Considering package management was merged in 2013, I think that things are stable enough at this point that we can safely revisit and revamp the bootstrap process
I’d probably have a subset of bootstrap-raw that only built an image without adding packages. Then you probably would not have to unbootstrap at all. It is also quite convenient while you are fixing up the bootstrap packages.
Not something I will look into more right now though.
The original bootstrap process was designed for x86 where Haiku was already booting fine for a few years. It didn’t take the use case of new architectures into account at all. It is not really convenient to work with for that case.
I would love to have a go at this, but the jam files for haiku are extremely dense to try and get my head around. They were designed for a particular use case (with images, releases, packages) so breaking them apart has been quite difficult for me.

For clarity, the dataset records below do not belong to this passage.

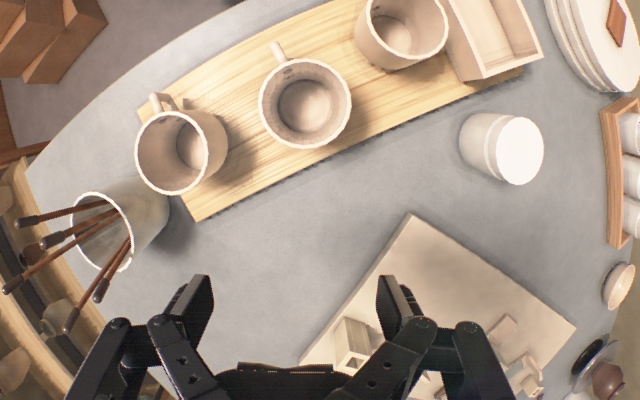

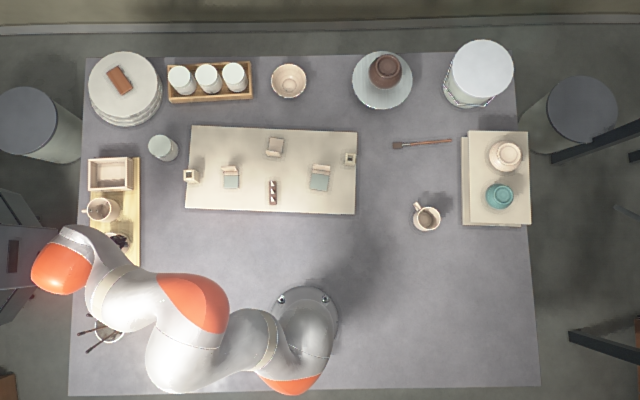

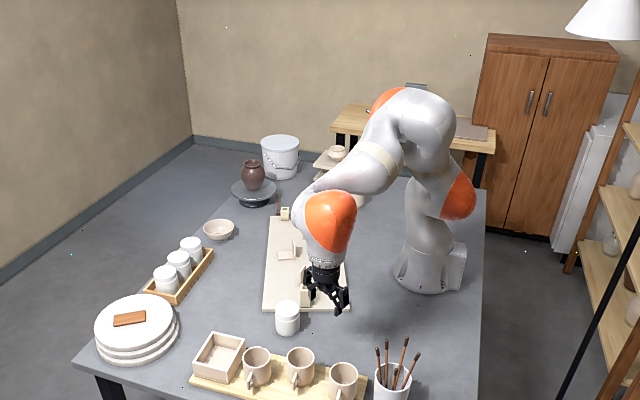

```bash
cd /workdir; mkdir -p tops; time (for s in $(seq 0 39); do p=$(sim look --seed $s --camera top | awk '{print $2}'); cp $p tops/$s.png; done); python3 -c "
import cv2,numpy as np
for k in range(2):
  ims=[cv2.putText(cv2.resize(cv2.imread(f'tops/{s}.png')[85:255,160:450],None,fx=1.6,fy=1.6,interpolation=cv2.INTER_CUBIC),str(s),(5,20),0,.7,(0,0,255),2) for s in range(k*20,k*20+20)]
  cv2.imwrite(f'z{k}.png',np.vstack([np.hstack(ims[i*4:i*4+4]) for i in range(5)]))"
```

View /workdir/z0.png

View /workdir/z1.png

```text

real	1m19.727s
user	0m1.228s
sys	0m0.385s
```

I tried last weekend to look at adding a more limited or even single bootstrap package (like in haiku ports) approach in there and got a lot of the way, but the package lists being pulled in for a minimum build still got me stuck. You basically build images with package lists, not a single hpkg, in the way that repo implements it.
This is all totally understandable given, as @PulkoMandy says, it was not aimed at easing builds on a new architecture, but it could do with a little refactoring to make this task easier. I’d happily pair with someone over zoom who understands jam + haiku bootstrap so I get a brain dump and can then work on it with a clearer mind, if anyone has time?
Hohoho, now I got an haiku-boostrap.image
Need to do some fun stuff with header and relocations:
acpi_init: found ACPI RSDP signature at 0x0000000048450000
acpi: found rsdp at 0x0000000048450000 oem id: BOCHS , rev 2
acpi: rsdp points to rsdt at 0x0
acpi: found valid XSDT at 0x0000000048440000
Welcome to the Haiku boot loader!
add_partitions_for(0x00000000462a1258, mountFS = no)
add_partitions_for(fd = 0, mountFS = no)
0x00000000462a12e0 Partition::Partition
0x00000000462a12e0 Partition::Scan()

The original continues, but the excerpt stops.